Measuring logic complexity can guide pattern discovery in empirical systems

TL;DR

This paper introduces a logic-based complexity measure that effectively distinguishes function classes, extends canalisation concepts, and correlates with noise resilience, demonstrated across gene regulation, digital circuits, and propositional calculus.

Contribution

It proposes a new logic complexity measure that generalizes canalisation and links to noise resilience, validated on empirical data from multiple systems.

Findings

Logic complexity discriminates function classes effectively

It extends the concept of canalisation to a broader measure

It correlates with the resilience of functions to input noise

Abstract

We explore a definition of complexity based on logic functions, which are widely used as compact descriptions of rules in diverse fields of contemporary science.
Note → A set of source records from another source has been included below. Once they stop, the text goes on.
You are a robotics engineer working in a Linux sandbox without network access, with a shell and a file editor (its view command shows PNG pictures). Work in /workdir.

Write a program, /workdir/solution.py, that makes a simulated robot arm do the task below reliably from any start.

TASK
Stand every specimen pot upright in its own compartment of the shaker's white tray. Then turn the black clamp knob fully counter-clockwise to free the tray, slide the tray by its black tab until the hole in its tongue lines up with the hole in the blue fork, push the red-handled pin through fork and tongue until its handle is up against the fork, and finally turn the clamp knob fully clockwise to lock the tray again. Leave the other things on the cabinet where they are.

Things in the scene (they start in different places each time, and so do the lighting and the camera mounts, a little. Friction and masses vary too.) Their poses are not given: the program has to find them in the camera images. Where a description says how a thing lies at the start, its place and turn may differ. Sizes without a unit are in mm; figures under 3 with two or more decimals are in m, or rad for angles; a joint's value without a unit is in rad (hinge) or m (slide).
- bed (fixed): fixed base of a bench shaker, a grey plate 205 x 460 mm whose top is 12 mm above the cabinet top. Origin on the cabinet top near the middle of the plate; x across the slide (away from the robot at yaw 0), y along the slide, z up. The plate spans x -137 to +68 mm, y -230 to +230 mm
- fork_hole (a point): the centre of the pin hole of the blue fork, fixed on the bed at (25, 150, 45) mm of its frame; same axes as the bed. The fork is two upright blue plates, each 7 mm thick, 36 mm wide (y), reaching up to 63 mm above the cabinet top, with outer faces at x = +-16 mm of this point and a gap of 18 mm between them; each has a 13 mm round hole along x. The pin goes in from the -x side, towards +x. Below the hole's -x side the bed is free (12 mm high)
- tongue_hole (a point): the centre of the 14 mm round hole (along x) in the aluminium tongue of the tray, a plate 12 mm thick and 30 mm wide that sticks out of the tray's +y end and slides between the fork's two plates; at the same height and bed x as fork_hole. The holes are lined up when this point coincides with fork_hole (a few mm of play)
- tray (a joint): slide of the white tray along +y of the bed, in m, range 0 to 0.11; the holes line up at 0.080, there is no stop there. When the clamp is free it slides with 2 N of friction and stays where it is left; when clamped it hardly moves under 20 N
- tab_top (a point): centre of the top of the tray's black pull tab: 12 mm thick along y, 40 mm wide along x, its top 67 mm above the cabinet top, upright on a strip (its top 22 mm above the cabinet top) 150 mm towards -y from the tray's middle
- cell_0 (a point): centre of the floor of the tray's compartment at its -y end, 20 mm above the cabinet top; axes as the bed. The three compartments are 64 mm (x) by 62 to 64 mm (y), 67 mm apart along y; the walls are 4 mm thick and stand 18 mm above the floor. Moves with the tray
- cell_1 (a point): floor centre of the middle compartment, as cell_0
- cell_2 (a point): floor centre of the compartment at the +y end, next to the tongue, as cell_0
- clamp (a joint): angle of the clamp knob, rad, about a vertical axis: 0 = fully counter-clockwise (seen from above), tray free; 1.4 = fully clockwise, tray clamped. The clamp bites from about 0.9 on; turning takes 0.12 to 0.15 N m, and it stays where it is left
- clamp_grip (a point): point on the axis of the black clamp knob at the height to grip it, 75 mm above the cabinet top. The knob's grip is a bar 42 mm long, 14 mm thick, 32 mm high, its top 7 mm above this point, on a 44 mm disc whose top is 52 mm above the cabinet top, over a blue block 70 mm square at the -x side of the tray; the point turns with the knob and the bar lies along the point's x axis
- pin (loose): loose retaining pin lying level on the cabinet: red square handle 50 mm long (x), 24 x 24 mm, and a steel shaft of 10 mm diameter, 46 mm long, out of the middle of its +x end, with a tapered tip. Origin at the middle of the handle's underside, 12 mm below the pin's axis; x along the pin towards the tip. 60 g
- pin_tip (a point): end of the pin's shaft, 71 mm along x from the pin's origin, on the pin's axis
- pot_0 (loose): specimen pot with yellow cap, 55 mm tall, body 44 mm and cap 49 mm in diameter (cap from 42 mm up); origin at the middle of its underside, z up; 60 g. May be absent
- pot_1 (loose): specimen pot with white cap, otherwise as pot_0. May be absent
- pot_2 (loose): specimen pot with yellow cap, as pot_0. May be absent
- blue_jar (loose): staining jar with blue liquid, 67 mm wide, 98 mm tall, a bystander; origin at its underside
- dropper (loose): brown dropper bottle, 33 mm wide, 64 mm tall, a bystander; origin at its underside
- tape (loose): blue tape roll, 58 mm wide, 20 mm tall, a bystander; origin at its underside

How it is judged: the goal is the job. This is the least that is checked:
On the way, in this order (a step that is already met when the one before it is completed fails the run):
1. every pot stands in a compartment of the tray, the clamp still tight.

Detailed numerical analysis shows that (i) logic complexity is effective in discriminating between classes of functions commonly employed in modelling contexts; (ii) it extends the notion of canalisation, used in the study of genetic regulation, to a more general and detailed measure; (iii) it is tightly linked to the resilience of a function's output to noise affecting its inputs. We demonstrate its utility by measuring it in empirical data on gene regulation, digital circuitry, and propositional calculus. Logic complexity is exceptionally low in these systems. The asymmetry between "on" and "off" states in the data correlates with the complexity in a non-null way; a model of random Boolean networks clarifies this trend and indicates a common hierarchical architecture in the three systems.